The hacking of poorly-secured IoT devices such as IP cameras links up with the MO of ‘Red Bravo’.

Since September 2021, at least seven State Load Despatch Centres close to the Indo-China border in Ladakh were targetted by a suspected Chinese state-sponsored threat activity group, according to a report by cybersecurity group Recorded Future. The report also said that it had observed a “compromise of a national emergency response system” and the targeting of an “Indian subsidiary of a multinational logistics company”.

Through this security compromise, TAG-38, the suspected Chinese State-sponsored threat activity group, may have had limited opportunity to conduct economic espionage or gather traditional intelligence, the report said.

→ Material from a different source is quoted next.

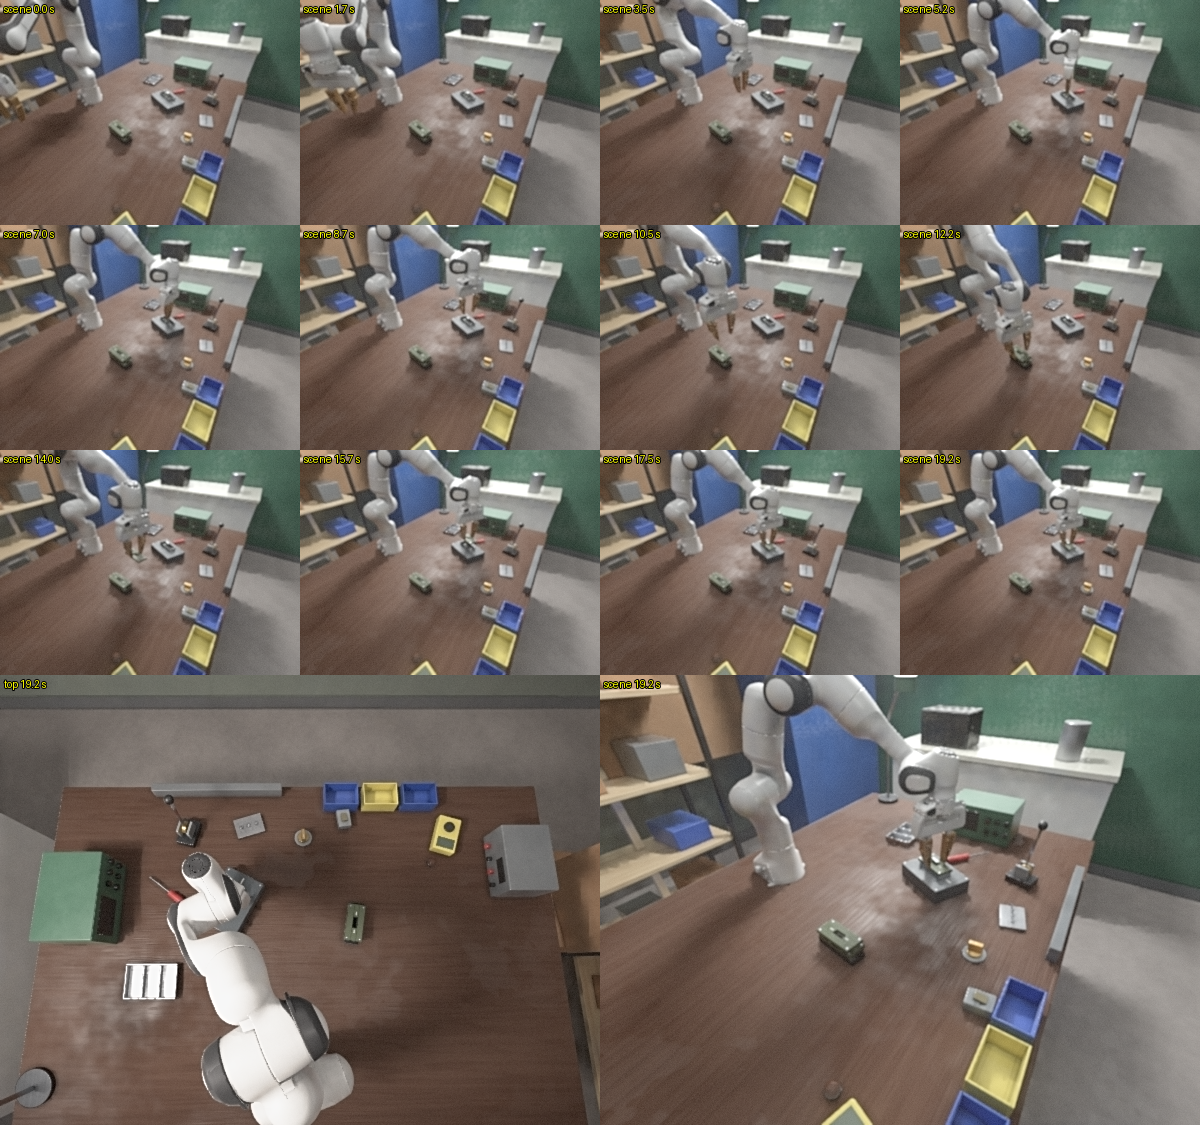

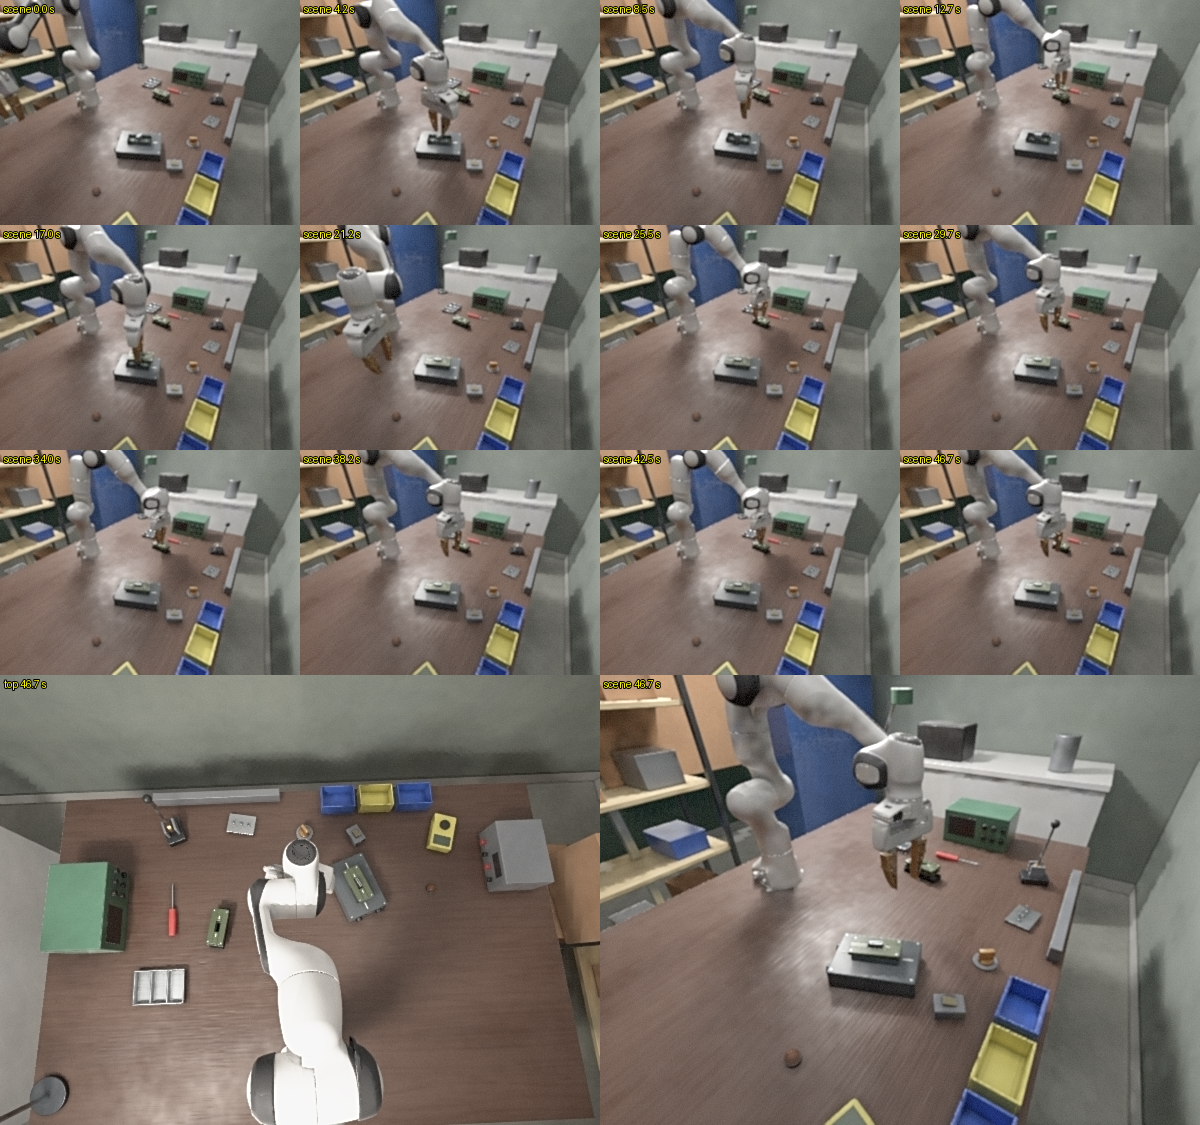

“We believe this targeting is instead likely intended to enable information gathering surrounding critical infrastructure systems or is pre-positioning for future activity.” — the report titled Continued Targeting of Indian Power Grid Assets by Chinese State-Sponsored Activity Group 

This cyber attack is reminiscent of another alleged China-backed cyber attack on India’s critical infrastructure systems such as power companies in Telangana and other states. Although it is not yet confirmed whether Chinese state actors are involved in the Ladakh cyber attack, or whether any major Indian telcos were affected, it must be pointed out that India still lacks a comprehensive cybersecurity policy as the National Cyber Security Strategy, which has been in the pipeline since 2019, is yet to be finalised.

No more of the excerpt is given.